Craig: There there are levels and then at the bottom is the worst. Like, that’s the only connection I see. So they’re taking a virtual tour and, like, there’s some exposition. And I think that Adrienne Barbeau, who doesn’t even really appear in the movie, she just does
Clip: a voice over. The death house established in 1954 under the Eisenhower administration was created in the wake of Operation Paperclip. This facility serves as a federal maximum security prison, medical, psychological and parapsychological research center. There are 9 levels with the first dedicated to prisoner intake and minimum security confinement. The 9th and final level is reserved for the 5 evils, one mile into the earth. Prisoners are confined to virtual environments that recreate environments before confinement to preserve their natural surroundings for study. Each containment cell is fed a chronic gas mixture to keep the prisoners amenable to the virtual illusions around them.
Craig: They’re like looking around and and they say that they have all these criminals and they’re trying to study the nature of evil. And so to do that, they get these people and they put them in these cells and they drug them and through the use of hallucinogens, they recreate the environments that the killers are familiar with and allow them to recreate the crimes that they committed so that it’s like they’re in their natural environment and they’re trying to study their behaviors to try to see what the nature of evil is so that they can try to eradicate evil or whatever. Yeah. It’s weird. It’s all very convoluted.
Todd: And and
Clip: so
Todd: we hear that, and then
Craig: we see this scene that comes out of nowhere where agent Boone walks into a room and Danny Trejo murders this woman in her bed. And agent Boone is like, oh, no, mom. And then she shoots Danny Trejo. Now I I was so confused through all of this because at first, I thought that the whole thing was VR. Mhmm. Then I thought, okay. Well, they’ve got the prisoner in there, and they’re allowing him to recreate this stuff. So that part is VR, but the prisoner is really real. But then it turns out that the victim is also real. Like, they’re they bring in these homeless people. There’s a One of them is Angela from sleepaway camp. And they’ve got all these people standing around and who are just, like, totally in a daze. And they explain how they select these people and then they, you know, put them in costume and in makeup and sometimes even put prosthetics on them to make them look like the victims of these murderers so that they can recreate these scenarios. And the agents are like I like, it’s almost as though the question of the ethicality of this is just
Todd: Glossed over entirely?
Craig: They vaguely mention it, but then it’s, like, well, I don’t know. Whatever.

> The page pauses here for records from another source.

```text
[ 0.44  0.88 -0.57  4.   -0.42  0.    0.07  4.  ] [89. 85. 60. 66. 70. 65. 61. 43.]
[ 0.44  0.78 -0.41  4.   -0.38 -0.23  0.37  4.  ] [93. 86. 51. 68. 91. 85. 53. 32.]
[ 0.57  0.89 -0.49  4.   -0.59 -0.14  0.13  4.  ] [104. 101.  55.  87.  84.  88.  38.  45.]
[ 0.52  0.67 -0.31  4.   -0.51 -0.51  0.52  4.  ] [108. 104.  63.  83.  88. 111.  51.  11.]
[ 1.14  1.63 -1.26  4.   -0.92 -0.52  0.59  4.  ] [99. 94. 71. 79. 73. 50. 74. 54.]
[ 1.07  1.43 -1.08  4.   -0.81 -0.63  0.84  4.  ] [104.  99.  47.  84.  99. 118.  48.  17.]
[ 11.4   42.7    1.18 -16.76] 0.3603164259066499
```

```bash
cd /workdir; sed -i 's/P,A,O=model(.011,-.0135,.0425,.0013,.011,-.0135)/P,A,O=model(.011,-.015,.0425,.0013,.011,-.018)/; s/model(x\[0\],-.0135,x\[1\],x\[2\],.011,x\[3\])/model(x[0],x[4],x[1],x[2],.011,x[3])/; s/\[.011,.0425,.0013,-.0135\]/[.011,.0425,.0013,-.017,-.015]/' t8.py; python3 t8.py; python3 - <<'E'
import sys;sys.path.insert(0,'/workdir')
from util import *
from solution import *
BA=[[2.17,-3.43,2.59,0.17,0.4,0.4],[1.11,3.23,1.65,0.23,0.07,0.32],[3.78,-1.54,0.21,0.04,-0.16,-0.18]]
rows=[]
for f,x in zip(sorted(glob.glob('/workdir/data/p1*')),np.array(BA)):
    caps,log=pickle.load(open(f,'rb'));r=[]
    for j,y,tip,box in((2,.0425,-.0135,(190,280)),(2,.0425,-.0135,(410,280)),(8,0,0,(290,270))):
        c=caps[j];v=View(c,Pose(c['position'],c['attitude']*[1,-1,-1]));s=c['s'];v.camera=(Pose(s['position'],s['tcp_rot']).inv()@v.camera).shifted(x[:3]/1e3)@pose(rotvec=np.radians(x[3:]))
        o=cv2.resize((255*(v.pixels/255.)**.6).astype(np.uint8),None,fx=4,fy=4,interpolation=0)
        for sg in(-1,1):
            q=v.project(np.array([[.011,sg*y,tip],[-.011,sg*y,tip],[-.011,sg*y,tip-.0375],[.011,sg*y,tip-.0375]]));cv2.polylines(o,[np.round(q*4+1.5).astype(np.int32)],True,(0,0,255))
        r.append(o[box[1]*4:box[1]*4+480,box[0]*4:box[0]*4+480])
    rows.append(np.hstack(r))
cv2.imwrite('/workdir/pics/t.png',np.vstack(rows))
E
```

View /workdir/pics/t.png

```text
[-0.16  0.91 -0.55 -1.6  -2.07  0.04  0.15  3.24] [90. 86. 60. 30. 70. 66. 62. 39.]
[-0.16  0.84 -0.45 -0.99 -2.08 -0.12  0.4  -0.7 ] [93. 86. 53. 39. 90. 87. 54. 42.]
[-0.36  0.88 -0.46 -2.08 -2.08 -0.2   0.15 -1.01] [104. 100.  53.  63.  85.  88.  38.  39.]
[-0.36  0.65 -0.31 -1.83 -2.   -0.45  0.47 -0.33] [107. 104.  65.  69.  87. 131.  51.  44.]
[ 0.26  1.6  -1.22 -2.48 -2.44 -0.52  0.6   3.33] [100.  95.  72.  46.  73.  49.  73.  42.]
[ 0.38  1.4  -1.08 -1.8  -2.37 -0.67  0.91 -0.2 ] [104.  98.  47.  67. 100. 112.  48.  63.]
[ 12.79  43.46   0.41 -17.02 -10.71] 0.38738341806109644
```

Todd: Well, it’s an absurd scene. And, you know, this was giving me shades of Independence Day. You remember Independence Day and Brent Spiner’s scene? He’s, like, that doctor, and he’s explaining about the aliens. And he’s kind of a little quirky and a little weird, but he’s also, like, super enthusiastic and jokey about what he does. Yeah. He was channeling that character, and it was a little out of place for this movie. And I guess, like you say, they were trying to be a little comedic about it, maybe trying to make some social statement or whatever, but it just kinda fell flat the moment that he walks over or the woman walks over to each of the girls and says, see? Have a look. And, like, tears their shirts off
Craig: Yeah.
Todd: To expose their boobs
Craig: Right.
Todd: Just to prove, I guess, that, see, we have used makeup, and we’ve used genetics and everything to recreate down to the preferences of these killers or their victims or whatever. Well, how does anybody know that? They’re just 2 random people standing here. Okay. I’ll take your word for it because I don’t know what killer they match with and what his preferences were. But I guess, you gotta prove that anyway by tearing their shirts off? And then they just stand there with boobs hanging out for, like, the rest of the scene. I mean, it it’s so bad. It’s so bad.
Craig: It really, really is. At this point, they’ve been introduced to another doctor, doctor Redmayne, who’s played by Barbara Crampton, who I feel like, out of all the people in this movie, does the best that she can do. Like, I really like Barbara Crampton. She’s at least charming, you know, like, as as she kind of but even she, like, it’s just so poorly written. Like, at one point, they go on a virtual tour and she’s there and she literally says, I love being an avatar. It’s one of the perks of the job. Like, really? This is your writing. I mean, come on. You got all of these actors and you couldn’t hire a writer that could come up with something better than
Todd: I love being an avatar. One of the perks of the job.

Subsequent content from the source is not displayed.